FOR IMMEDIATE RELEASE
July 5, 2006

Contact: Jay Feldman, 202-543-5450

EPA, in Secret Deal, Allows Marketing of Wood Containing the
Highly Toxic Hexavalent Chromium

Washington, D.C., July 5, 2006 – Major environmental groups and dozens of environmentalists sent a letter to EPA Administrator Stephen Johnson today challenging the agency’s decision to allow the use of treated wood containing the highly toxic hexavalent chromium. The letter asks the EPA to rescind its decision to allow mostly non-residential uses of the chemical, and make public the scientific basis for its decision.

In a decision negotiated with wood treaters behind closed doors in May, EPA will allow commercial uses of Acid Copper Chromate (ACC), a treated wood product that was removed from the market when its manufacturer Osmose decided to cancel its use.

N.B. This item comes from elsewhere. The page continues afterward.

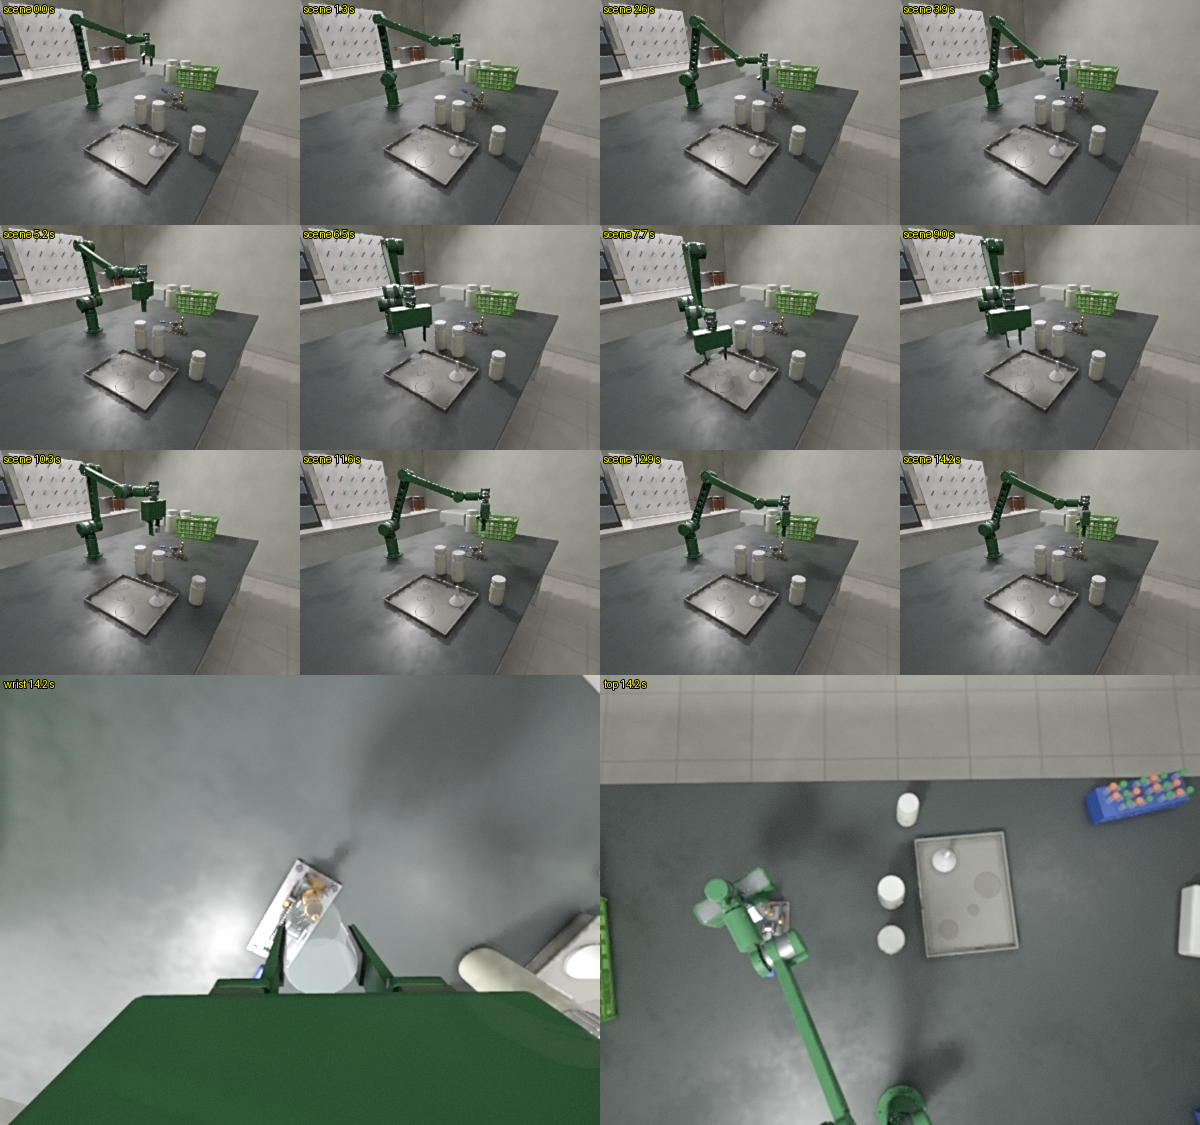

EPA’s decision allows the chemical to reenter the marketplace immediately. The groups say that safer alternative chemicals and materials are widely available in the market.

The letter states that commercialization of ACC will increase the risks associated with exposure to hexavalent chromium, classified as a cancer causing substance by EPA and known to cause non-cancer respiratory ailments, kidney and liver damage, and serious allergic reactions of the skin. In addition, ACC has caused drinking water contamination, worker illness, as well as soil and air degradation. There is increasing evidence linking hexavalent chromium to ingestion as well as inhalation.

The groups and individuals sending the letter cite the availability of Alkaline Copper and Quaternary Ammonium Compounds (ACQ) and other products, which make the introduction of wood containing hexavalent chromium unnecessary.

In the letter to EPA, the groups say, “We emphasize that exposures will not be limited to consumers but are likely to occur throughout the product life cycle. Many Superfund sites, which have contaminated soil and groundwater, were created by treatment plants using hazardous chemicals including chromium.”

The EPA decision will add millions of pounds of hexavalent chromium a year back into the U.S. marketplace. ACC contains 50 percent more hexavalent chromium than Chromated Copper Arsenate (CCA), whose residential uses were withdrawn from the market in 2002, effecting a major reduction in chromium and arsenic contamination.